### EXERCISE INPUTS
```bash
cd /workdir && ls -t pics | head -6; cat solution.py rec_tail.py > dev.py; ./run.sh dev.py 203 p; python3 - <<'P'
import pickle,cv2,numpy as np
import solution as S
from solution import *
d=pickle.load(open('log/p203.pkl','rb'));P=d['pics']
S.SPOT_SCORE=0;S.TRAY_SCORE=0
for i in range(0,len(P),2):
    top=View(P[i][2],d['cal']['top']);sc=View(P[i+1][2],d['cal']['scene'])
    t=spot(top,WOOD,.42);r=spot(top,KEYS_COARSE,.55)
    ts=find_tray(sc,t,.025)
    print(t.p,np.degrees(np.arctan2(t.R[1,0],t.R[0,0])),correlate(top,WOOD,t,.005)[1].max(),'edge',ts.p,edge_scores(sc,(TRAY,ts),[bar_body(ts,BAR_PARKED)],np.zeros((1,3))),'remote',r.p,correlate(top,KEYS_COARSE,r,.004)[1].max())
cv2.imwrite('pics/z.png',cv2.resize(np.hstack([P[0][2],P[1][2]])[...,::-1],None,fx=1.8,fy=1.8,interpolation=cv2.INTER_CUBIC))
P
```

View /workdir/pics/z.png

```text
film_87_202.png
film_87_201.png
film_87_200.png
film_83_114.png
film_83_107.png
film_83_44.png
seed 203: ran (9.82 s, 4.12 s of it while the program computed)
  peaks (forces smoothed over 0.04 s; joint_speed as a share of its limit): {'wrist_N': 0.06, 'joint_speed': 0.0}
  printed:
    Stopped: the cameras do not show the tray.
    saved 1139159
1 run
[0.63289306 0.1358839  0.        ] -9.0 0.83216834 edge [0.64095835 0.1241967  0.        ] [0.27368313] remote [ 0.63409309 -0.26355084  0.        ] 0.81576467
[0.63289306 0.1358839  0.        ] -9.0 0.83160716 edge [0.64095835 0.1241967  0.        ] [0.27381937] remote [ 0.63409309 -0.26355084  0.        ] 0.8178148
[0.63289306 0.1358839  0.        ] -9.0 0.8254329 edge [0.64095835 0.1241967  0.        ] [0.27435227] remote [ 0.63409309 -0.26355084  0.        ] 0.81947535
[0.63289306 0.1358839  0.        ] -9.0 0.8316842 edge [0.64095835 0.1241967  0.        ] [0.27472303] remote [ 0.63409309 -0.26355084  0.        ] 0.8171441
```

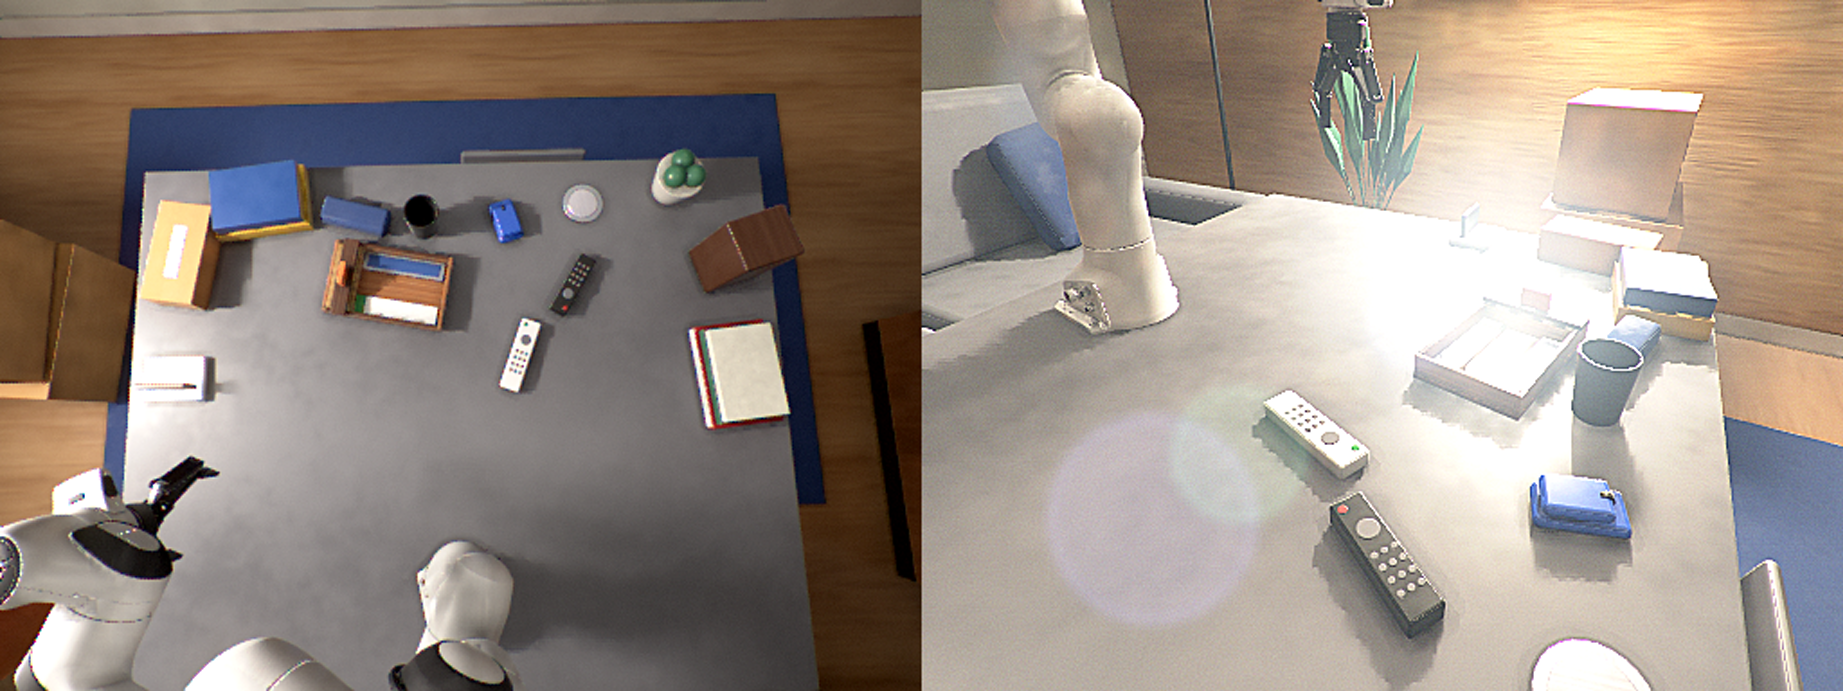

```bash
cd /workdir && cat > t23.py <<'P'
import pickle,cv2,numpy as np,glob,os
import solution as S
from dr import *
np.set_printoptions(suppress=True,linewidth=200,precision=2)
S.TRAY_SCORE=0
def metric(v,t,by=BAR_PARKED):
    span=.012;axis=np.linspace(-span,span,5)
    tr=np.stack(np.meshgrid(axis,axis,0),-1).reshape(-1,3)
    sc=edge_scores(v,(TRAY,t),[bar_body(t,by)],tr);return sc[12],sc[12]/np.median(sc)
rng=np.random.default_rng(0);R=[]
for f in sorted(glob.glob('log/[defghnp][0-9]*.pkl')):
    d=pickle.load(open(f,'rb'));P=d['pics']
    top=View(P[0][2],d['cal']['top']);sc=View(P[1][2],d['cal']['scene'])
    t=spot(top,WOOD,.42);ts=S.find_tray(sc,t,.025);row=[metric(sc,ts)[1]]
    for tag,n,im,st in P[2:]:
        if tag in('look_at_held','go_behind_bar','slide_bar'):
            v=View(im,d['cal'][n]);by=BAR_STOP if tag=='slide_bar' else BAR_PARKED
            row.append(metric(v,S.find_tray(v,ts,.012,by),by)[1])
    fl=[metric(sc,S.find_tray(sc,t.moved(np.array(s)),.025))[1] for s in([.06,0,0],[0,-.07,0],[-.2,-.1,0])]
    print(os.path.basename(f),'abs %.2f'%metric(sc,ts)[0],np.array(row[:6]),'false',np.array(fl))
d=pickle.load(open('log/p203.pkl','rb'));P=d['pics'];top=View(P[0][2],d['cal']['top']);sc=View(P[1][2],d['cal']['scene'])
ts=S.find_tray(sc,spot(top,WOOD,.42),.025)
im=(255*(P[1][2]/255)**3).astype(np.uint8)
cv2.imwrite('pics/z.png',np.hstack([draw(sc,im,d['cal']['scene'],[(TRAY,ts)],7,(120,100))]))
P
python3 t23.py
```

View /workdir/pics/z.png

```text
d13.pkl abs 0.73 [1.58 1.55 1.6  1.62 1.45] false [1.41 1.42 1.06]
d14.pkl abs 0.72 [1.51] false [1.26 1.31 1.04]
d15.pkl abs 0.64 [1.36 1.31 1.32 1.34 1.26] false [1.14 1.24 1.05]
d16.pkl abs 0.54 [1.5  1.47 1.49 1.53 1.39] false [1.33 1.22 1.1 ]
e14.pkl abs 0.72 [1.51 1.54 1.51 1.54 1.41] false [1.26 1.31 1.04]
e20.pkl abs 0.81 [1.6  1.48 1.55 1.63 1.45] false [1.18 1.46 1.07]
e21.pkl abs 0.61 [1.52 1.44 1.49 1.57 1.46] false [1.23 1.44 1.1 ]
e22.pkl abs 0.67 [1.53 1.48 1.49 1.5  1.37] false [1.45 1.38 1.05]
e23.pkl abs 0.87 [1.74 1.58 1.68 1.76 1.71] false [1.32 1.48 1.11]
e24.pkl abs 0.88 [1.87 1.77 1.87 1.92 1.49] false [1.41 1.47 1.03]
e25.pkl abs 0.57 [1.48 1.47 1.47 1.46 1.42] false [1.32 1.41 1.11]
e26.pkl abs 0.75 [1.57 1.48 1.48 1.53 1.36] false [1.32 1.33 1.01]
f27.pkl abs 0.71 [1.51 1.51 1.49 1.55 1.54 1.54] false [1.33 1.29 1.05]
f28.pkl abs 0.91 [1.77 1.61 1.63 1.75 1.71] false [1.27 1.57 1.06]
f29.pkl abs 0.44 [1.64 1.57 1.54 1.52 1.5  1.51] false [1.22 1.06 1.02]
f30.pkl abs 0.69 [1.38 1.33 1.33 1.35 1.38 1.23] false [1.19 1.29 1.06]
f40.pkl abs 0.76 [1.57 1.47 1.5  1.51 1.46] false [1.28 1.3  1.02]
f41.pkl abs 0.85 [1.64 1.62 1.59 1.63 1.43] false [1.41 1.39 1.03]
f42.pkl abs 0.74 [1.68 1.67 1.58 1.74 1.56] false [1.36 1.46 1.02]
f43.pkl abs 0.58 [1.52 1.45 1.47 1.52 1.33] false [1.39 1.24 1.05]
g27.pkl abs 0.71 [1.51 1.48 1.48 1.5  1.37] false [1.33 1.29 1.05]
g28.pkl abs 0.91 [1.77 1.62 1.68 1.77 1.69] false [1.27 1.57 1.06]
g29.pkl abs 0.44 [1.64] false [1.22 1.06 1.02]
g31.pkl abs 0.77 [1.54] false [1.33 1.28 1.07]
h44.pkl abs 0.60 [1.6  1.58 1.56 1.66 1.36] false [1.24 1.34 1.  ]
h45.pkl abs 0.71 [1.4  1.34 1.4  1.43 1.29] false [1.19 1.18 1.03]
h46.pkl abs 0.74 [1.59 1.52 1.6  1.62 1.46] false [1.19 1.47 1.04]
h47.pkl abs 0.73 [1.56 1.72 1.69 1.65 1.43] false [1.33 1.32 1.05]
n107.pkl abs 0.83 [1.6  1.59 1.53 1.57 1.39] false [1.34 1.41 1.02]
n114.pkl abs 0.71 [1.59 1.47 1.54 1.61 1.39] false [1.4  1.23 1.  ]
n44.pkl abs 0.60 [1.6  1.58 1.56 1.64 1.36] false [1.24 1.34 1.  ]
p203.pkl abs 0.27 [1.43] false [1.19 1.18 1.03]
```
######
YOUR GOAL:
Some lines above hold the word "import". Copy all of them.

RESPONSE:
import pickle,cv2,numpy as np
import solution as S
from solution import *
import pickle,cv2,numpy as np,glob,os
import solution as S
from dr import *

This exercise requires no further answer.